Urogenital tract amoebiasis derived from intestinal lesion can cause amoebic vulvovaginitis (May's disease), rectovesicle fistula and rectovaginal fistula.

Entamoeba histolytica infection is associated with malnutrition and stunting of growth in children.

== Epidemiology ==
An estimated 500 million people worldwide are infected with Entamoeba, the majority of whom are infected with E. dispar and an estimated 10% are infected with E. histolytica. Mortality from invasive E. histolytica infection is estimated at 100,000 per year. Amoebiasis caused about 55,000 deaths worldwide in 2010, down from 68,000 in 1990.

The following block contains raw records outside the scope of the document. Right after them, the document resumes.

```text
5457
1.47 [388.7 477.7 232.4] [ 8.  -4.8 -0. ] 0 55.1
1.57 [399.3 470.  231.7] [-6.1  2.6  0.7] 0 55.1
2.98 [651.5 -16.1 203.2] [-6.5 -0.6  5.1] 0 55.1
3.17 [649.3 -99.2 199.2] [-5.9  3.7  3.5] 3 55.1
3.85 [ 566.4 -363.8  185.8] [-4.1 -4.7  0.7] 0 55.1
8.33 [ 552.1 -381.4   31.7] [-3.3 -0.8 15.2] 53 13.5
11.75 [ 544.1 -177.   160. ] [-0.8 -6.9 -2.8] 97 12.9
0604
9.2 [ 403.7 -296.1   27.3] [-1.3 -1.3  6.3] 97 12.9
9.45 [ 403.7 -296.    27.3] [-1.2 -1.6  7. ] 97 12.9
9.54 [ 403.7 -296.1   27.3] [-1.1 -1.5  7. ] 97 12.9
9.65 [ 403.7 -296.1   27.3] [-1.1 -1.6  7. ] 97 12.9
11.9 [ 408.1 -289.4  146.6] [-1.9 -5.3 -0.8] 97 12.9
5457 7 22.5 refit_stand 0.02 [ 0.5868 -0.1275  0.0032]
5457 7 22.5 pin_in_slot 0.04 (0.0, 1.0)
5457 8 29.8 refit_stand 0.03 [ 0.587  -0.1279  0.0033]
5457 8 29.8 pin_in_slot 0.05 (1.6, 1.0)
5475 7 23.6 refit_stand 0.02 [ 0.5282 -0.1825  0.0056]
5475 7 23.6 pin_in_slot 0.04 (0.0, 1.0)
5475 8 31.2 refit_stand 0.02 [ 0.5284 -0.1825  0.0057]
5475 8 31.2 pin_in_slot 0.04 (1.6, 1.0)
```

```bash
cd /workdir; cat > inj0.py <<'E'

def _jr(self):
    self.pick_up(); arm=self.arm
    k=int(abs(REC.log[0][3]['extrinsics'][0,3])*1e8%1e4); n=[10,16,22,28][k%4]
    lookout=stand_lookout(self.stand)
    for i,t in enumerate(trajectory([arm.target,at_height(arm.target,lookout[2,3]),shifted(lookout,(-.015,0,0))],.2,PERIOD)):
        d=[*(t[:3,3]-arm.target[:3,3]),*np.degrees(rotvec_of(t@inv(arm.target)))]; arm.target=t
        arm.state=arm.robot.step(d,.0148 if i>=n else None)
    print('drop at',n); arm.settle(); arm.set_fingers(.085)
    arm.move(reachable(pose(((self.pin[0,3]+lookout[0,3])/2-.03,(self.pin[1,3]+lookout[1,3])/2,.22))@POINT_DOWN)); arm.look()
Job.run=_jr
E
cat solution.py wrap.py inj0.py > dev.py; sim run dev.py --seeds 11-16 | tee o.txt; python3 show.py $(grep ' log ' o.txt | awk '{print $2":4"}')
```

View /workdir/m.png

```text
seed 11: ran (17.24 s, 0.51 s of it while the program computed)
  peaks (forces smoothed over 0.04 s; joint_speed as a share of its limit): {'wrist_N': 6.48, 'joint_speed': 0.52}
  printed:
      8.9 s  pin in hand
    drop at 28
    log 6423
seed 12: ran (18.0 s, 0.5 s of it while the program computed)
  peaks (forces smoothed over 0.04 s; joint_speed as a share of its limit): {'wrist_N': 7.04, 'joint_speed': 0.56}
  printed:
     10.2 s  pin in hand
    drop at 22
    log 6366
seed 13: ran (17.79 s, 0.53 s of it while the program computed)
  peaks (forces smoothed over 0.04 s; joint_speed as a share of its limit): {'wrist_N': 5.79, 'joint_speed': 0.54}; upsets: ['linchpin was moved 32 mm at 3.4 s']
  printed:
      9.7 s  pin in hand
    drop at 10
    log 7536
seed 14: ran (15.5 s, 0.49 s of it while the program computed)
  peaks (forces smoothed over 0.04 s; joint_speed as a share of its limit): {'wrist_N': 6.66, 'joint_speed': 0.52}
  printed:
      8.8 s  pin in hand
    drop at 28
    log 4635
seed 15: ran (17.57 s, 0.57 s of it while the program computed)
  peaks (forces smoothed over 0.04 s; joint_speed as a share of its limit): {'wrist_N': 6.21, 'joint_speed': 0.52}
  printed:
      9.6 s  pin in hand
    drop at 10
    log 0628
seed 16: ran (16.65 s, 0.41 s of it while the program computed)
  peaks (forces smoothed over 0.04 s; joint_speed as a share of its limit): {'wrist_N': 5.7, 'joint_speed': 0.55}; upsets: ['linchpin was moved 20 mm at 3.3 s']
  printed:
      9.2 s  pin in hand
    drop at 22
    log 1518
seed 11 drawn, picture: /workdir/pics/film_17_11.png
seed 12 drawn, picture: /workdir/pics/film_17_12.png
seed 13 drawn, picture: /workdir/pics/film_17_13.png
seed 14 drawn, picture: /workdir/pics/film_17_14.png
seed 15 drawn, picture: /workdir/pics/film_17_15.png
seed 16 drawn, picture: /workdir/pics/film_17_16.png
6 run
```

Although usually considered a tropical parasite, the first case reported (in 1875) was actually in St Petersburg in Russia, near the Arctic Circle. Infection is more common in warmer areas, but this is because of both poorer hygiene and the parasitic cysts surviving longer in warm moist conditions.

==History==
Amoebiasis was first described by Fedor A. Lösch in 1875, in northern Russia. The most dramatic incident in the US was the Chicago World's Fair outbreak in 1933, caused by contaminated drinking water. There were more than a thousand cases, with 98 deaths. It has been known since 1897 that at least one non-disease-causing species of Entamoeba existed (Entamoeba coli), but it was first formally recognized by the WHO in 1997 that E. histolytica was two species, despite this having first been proposed in 1925. In addition to the now-recognized E. dispar, evidence shows there are at least two other species of Entamoeba that look the same in humans: E. moshkovskii and Entamoeba bangladeshi. The reason these species haven't been differentiated until recently is because of the reliance on appearance.

Joel Connolly of the Chicago Bureau of Sanitary Engineering brought the outbreak to an end when he found that defective plumbing permitted sewage to contaminate drinking water. In 1998 there was an outbreak of amoebiasis in the Republic of Georgia. Between 26 May and 3 September 1998, 177 cases were reported, including 71 cases of intestinal amoebiasis and 106 probable cases of liver abscess.

The Nicobarese people have attested to the medicinal properties found in Glochidion calocarpum, a plant common to India, saying that its bark and seed are most effective in curing abdominal disorders associated with amoebiasis.

==Society and culture==
An outbreak of amoebic dysentery occurs in Diana Gabaldon's novel A Breath of Snow and Ashes.